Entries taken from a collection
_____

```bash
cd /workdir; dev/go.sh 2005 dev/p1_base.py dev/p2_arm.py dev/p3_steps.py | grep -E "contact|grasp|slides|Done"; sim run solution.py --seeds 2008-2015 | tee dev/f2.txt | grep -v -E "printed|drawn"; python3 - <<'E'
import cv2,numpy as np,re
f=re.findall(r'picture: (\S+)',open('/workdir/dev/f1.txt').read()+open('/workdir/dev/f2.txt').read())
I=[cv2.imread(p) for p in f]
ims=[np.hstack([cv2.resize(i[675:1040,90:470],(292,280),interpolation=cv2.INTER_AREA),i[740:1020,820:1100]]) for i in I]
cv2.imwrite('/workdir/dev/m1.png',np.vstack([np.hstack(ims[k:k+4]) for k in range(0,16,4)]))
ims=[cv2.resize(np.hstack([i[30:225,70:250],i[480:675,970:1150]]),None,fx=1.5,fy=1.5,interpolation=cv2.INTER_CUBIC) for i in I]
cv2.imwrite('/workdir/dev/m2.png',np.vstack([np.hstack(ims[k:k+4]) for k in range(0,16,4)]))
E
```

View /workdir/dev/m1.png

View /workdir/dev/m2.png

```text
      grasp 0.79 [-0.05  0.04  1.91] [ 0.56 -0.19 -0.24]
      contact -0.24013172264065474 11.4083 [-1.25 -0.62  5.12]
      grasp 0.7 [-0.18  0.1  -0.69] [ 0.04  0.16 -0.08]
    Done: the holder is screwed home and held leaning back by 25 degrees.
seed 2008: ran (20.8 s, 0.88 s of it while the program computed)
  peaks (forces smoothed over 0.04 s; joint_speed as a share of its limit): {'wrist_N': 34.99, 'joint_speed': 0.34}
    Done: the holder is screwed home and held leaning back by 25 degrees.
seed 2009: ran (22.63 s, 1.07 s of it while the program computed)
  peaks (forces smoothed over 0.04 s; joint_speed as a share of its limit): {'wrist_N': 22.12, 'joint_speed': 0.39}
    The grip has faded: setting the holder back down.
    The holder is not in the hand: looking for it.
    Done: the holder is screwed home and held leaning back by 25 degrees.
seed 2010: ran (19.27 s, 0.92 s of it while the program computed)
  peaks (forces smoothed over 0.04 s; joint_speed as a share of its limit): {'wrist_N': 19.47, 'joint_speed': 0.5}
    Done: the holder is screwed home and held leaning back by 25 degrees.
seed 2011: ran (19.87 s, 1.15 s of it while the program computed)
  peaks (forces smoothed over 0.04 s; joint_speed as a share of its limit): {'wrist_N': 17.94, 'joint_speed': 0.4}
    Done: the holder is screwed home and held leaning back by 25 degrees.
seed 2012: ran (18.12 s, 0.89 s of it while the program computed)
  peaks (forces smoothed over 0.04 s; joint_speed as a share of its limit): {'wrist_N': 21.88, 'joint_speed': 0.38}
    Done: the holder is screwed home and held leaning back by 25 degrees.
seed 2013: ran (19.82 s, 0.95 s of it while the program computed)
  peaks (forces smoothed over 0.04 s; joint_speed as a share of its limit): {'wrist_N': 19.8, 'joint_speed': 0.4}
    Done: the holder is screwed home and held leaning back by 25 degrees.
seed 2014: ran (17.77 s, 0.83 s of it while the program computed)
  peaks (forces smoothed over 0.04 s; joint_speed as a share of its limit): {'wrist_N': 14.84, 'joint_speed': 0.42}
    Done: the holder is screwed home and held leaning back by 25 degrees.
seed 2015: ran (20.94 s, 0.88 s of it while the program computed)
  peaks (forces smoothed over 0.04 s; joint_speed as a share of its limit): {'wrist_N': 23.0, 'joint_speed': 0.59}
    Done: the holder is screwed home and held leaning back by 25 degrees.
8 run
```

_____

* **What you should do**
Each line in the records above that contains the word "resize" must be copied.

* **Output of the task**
ims=[np.hstack([cv2.resize(i[675:1040,90:470],(292,280),interpolation=cv2.INTER_AREA),i[740:1020,820:1100]]) for i in I]
ims=[cv2.resize(np.hstack([i[30:225,70:250],i[480:675,970:1150]]),None,fx=1.5,fy=1.5,interpolation=cv2.INTER_CUBIC) for i in I]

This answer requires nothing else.